City Attorney of Milwaukee
- Incumbent
- Assumed office April 16, 2024
- Preceded by: Tearman Spencer

Member of the Wisconsin State Assembly from the 18th district
- In office January 7, 2013 – January 6, 2025
- Preceded by: Tamara Grigsby
- Succeeded by: Margaret Arney

Personal details
- Born: November 24, 1982 (age 43) Neenah, Wisconsin, U.S.
- Party: Democratic
- Parent: Gary Goyke (father);
- Alma mater: St. John's University (BA) Marquette University (JD)
- Profession: Lawyer, politician
- Website: Official website

= Evan Goyke =

21st century American politician

Evan Goyke (born November 24, 1982) is an American lawyer, academic, and Democratic politician from Milwaukee, Wisconsin. He is the city attorney of Milwaukee, since April 2024, and previously represented western Milwaukee for six terms in the Wisconsin State Assembly, from 2013 to 2025.

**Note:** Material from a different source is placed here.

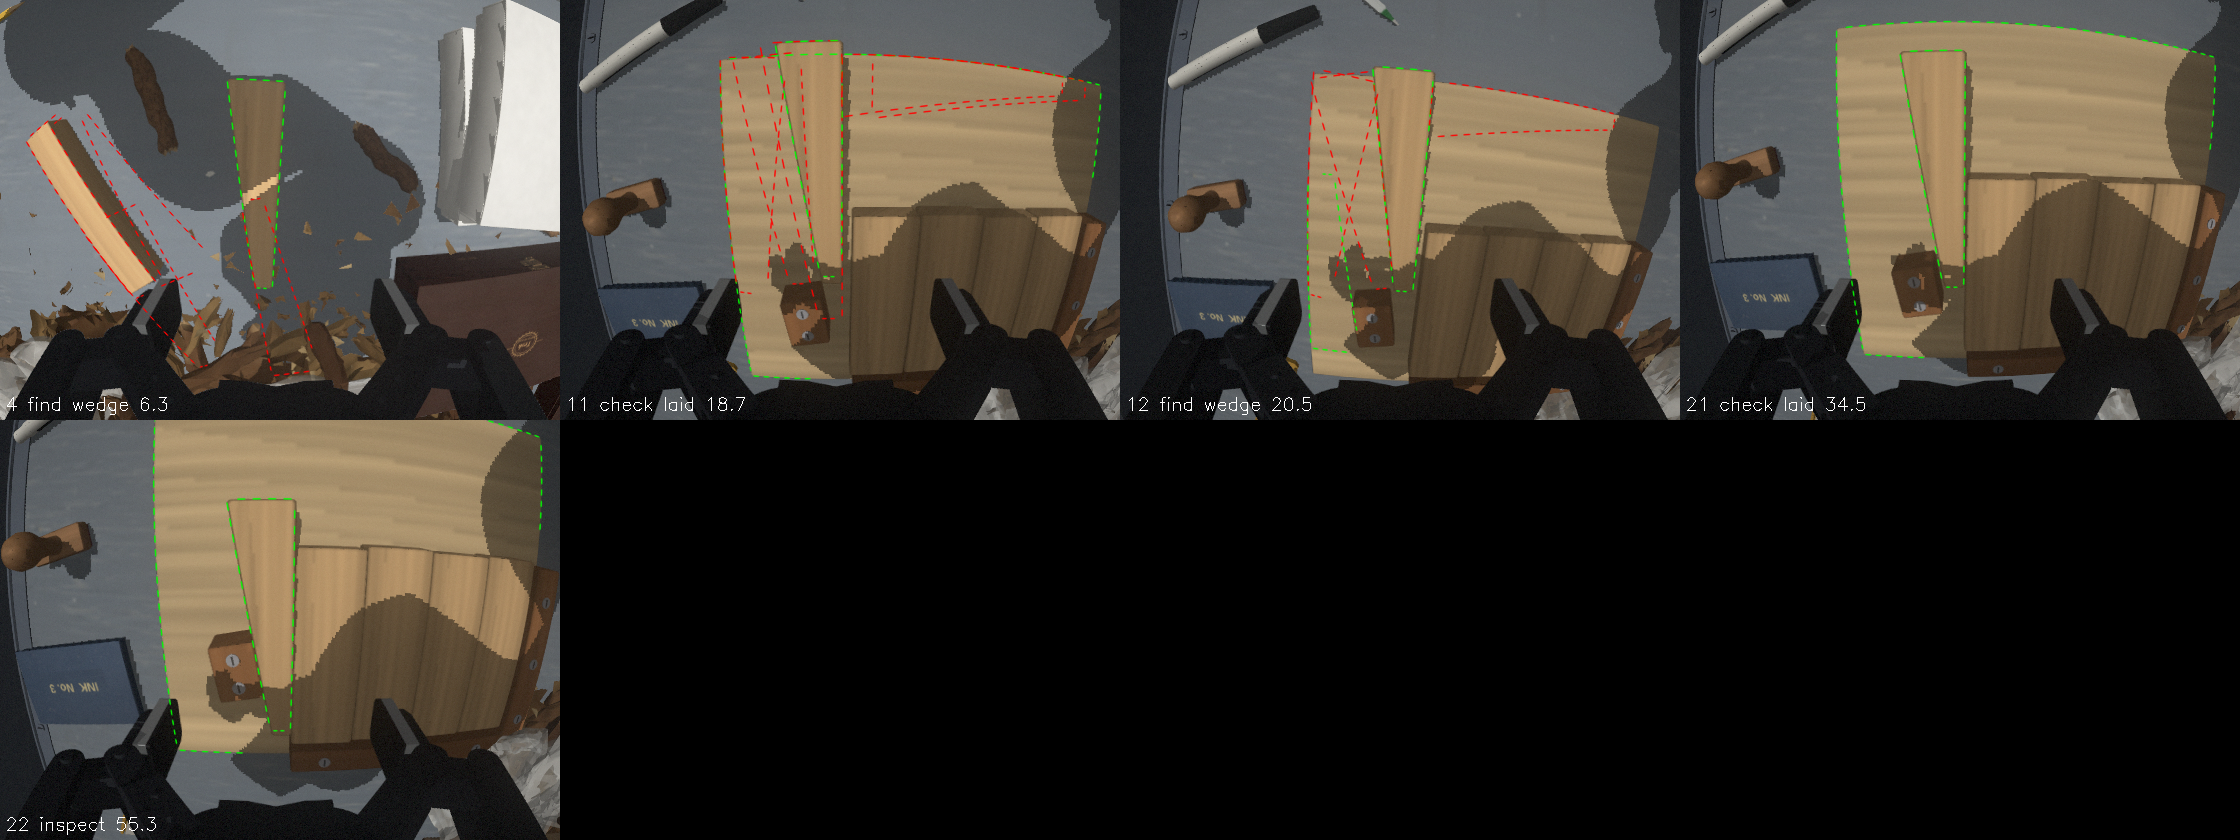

His father, Gary Goyke, was a member of the Wisconsin Senate in the 1970s and 1980s.

== Early life and education ==
Goyke was born in Neenah, Wisconsin, the son of former state senator Gary Goyke. He earned a Bachelor of Arts in political science from St. John's University and a Juris Doctor from the Marquette University Law School.

== Career ==
After graduating from law school, Goyke worked as an attorney in the Milwaukee office of the State Public Defender. He also became an Adjunct Assistant Professor at Marquette University Law School, where he has worked on the Milwaukee Street Law Project, in which Marquette second- and third-year law students participate in a weekly seminar; go on to teach an "introduction to law" course at local high schools; and finally conduct a citywide mock trial competition.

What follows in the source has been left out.